Of course, memory isn’t the only factor. Phones lack a dedicated GPU to accelerate these tasks, but developers are advancing increasingly powerful NPUs. The combination of these elements signifies a shift toward delivering more versatile local AI models.
In addition to these hardware improvements, potential optimization and “compression” techniques for AI models exist. Quantization—a form of “rounding”—helps reduce the size of LLMs at the expense of some accuracy.

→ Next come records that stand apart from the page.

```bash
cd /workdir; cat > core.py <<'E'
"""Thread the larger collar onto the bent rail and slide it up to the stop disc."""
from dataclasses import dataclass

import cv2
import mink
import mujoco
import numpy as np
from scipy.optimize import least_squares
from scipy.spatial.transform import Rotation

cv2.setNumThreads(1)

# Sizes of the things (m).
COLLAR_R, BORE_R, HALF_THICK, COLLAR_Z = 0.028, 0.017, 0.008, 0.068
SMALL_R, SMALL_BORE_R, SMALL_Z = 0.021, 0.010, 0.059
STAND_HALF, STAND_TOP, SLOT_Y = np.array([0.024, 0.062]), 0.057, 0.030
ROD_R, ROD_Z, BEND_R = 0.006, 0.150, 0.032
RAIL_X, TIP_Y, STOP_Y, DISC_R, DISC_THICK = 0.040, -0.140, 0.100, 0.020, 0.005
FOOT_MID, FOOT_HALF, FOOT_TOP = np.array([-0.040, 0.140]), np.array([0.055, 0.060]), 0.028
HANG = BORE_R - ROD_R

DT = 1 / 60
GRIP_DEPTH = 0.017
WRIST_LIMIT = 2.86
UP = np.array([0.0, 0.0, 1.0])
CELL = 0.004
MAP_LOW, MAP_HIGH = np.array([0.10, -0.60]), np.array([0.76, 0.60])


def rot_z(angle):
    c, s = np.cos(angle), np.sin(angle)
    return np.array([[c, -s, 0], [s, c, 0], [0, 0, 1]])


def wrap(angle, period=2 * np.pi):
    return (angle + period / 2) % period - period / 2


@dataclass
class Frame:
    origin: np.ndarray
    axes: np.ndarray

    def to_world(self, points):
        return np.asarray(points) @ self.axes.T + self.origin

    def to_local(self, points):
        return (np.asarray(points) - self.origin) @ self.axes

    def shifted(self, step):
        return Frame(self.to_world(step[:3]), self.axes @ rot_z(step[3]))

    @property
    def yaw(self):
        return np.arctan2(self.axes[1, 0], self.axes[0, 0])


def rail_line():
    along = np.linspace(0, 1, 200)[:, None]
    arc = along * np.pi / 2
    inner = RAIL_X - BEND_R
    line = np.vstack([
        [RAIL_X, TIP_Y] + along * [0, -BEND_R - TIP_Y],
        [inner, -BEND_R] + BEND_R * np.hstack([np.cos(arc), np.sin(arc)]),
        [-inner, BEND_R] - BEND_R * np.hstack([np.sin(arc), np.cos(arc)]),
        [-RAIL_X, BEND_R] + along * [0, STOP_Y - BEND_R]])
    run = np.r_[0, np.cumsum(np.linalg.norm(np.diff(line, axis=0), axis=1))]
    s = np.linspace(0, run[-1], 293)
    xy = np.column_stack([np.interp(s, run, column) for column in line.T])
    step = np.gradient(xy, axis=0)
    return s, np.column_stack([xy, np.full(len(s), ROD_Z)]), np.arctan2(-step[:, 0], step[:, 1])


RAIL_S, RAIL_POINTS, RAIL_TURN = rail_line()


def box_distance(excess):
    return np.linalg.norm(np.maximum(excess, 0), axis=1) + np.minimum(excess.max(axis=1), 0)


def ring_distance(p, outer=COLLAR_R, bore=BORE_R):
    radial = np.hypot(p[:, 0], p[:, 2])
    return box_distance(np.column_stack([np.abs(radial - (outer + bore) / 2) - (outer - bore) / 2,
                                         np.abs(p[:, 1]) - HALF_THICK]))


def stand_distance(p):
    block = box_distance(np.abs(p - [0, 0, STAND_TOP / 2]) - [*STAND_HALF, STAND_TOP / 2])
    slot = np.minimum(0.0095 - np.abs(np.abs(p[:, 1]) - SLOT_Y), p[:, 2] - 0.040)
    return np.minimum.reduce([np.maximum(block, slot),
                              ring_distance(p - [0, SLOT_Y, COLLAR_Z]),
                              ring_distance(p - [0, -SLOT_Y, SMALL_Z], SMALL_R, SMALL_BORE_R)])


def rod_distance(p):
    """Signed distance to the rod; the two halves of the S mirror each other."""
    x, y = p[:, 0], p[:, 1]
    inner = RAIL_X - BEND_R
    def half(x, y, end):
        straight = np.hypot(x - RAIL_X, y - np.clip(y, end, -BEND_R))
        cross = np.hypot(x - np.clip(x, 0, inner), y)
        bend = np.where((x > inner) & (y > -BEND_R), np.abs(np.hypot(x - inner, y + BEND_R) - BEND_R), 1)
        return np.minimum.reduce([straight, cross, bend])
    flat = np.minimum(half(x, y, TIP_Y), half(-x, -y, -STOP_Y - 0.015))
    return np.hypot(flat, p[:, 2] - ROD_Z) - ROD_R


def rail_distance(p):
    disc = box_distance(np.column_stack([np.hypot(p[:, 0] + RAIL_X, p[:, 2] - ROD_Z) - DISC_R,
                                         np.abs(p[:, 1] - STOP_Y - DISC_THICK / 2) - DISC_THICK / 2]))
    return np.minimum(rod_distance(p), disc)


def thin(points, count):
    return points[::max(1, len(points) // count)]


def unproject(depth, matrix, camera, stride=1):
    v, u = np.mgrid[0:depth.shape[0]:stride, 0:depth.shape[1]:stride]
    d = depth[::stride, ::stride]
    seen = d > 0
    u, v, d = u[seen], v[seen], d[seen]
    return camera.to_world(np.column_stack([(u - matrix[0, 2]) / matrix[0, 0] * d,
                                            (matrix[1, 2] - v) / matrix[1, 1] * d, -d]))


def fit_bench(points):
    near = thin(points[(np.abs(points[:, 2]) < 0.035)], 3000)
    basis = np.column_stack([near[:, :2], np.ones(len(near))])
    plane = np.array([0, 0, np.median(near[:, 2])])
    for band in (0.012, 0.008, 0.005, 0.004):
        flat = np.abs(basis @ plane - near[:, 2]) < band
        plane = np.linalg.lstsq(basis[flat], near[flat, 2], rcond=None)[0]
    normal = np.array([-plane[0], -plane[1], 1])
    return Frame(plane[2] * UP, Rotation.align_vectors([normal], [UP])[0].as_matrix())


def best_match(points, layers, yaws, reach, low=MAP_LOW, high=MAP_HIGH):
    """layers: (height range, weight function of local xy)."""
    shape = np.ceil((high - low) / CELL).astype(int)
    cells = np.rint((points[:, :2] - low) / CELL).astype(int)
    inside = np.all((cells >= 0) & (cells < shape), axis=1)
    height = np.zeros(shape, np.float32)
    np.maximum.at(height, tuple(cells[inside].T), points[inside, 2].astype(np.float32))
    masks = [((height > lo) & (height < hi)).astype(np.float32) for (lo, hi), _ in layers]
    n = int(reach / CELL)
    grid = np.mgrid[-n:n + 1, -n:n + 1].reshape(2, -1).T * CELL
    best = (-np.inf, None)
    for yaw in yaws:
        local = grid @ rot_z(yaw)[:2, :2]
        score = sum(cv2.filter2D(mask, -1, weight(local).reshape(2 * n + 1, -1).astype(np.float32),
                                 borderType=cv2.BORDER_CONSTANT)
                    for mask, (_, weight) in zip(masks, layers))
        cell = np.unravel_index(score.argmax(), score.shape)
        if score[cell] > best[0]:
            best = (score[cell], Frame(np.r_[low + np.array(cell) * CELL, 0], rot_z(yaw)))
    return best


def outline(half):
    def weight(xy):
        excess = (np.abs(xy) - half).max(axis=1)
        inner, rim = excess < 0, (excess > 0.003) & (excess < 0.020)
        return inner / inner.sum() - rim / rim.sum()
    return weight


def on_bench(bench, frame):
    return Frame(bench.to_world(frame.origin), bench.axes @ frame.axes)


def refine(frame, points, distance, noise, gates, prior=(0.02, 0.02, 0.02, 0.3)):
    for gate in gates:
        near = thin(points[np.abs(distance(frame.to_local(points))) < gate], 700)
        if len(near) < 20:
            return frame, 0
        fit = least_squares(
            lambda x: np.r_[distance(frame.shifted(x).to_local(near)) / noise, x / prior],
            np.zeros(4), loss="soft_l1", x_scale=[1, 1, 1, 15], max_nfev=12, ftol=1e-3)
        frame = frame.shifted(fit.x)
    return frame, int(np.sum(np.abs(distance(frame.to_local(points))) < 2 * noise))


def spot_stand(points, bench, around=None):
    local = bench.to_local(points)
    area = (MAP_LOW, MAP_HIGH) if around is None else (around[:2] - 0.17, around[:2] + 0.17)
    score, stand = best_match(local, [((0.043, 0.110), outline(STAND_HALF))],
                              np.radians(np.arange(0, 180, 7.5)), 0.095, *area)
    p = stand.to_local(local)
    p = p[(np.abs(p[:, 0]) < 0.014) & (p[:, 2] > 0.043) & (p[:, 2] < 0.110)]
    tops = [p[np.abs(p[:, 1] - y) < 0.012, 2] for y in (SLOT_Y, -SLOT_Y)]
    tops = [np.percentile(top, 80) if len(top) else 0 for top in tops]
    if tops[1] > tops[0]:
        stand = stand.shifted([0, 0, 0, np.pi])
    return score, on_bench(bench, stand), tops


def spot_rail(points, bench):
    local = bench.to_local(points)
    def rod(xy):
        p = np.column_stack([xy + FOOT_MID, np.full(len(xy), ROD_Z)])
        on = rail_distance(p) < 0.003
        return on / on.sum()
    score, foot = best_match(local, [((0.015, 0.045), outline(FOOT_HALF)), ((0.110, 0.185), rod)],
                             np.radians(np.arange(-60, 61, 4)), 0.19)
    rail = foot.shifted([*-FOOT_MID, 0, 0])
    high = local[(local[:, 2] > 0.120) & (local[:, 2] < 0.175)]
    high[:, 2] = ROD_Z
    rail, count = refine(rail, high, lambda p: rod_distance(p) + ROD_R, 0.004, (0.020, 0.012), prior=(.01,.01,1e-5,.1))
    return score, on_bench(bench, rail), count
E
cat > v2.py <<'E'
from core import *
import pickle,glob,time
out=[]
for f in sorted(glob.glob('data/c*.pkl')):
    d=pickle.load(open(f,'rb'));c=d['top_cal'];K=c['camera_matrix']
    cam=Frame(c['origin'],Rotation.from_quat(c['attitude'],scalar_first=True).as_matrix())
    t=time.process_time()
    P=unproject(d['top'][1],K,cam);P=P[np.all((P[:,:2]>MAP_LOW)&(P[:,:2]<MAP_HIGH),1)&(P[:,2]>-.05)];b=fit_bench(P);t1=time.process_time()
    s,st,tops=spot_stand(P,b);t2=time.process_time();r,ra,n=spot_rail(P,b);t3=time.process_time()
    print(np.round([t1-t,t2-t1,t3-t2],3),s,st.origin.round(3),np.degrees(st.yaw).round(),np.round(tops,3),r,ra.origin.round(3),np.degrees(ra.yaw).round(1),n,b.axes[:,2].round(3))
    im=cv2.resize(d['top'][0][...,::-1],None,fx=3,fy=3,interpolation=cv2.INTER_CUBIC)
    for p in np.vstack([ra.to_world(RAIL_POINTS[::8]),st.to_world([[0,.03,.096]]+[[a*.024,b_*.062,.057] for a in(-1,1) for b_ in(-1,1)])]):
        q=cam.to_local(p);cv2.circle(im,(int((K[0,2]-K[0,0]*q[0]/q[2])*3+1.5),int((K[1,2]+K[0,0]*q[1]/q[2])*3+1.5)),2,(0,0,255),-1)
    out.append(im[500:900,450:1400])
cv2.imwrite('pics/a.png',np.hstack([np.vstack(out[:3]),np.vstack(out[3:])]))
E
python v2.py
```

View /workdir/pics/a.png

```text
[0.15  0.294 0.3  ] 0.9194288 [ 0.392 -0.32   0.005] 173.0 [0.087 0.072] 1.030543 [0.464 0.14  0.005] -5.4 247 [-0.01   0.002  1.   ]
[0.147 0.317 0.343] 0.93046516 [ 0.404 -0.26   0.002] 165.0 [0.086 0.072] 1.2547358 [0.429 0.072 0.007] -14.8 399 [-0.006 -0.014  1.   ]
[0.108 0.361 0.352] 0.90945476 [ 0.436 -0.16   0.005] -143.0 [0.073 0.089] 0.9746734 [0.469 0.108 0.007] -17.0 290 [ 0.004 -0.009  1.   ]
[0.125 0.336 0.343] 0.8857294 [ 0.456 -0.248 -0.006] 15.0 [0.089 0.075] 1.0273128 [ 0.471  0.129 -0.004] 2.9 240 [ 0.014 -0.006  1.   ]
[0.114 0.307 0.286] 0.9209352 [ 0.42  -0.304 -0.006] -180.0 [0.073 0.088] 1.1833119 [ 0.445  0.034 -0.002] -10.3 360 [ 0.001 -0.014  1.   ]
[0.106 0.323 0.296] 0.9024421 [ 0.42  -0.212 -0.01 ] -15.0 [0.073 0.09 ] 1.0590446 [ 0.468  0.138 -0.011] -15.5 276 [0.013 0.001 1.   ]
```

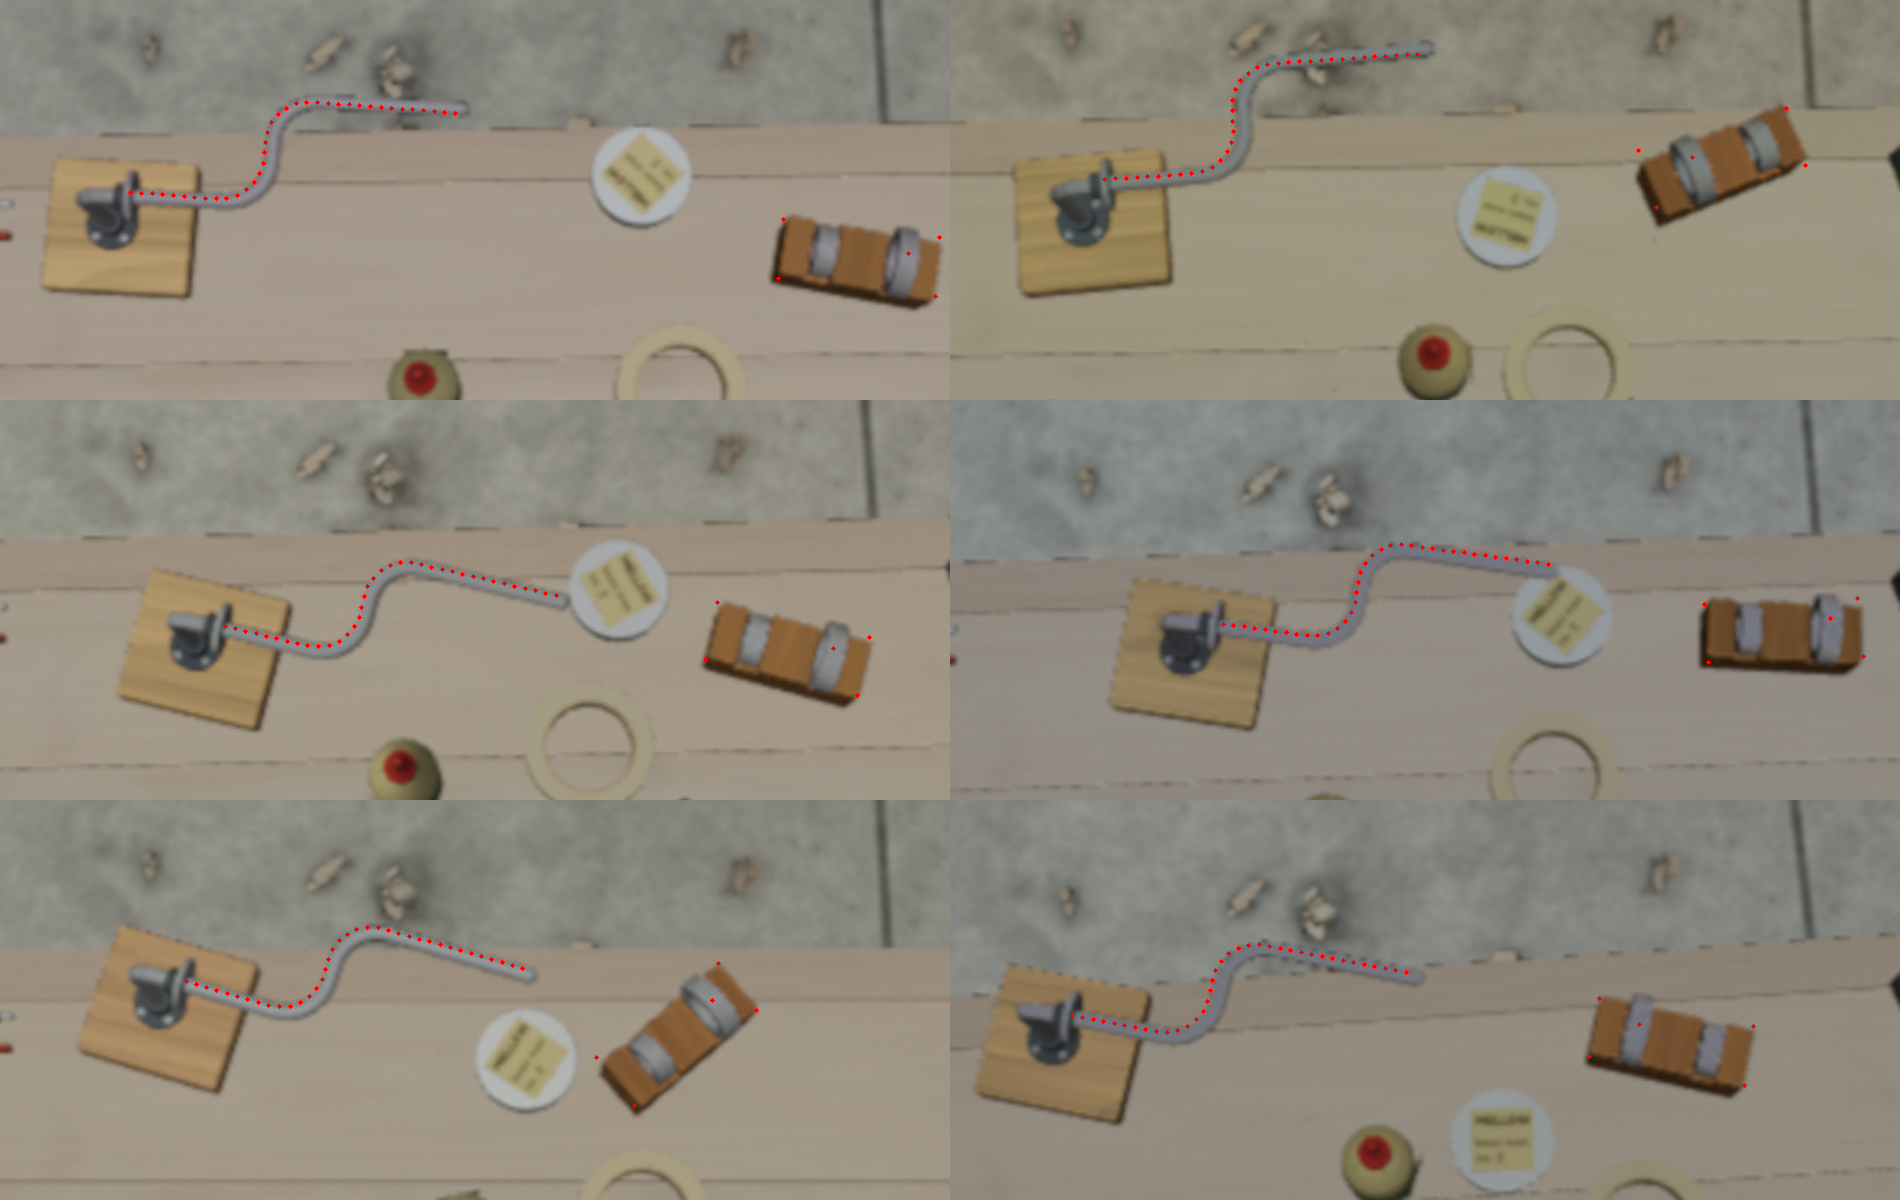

Quantization is popular for using large AI models on smaller devices, lowering hardware requirements and boosting efficiency.
All of this points to a near future where much more powerful AI models reside in our pockets—models that run locally, work without an internet connection, and keep conversations private.
The benefits are compelling. It’s easy to imagine handset manufacturers soon boasting 32 GB phones—or perhaps even more.
Image | Solen Feyissa (Unsplash)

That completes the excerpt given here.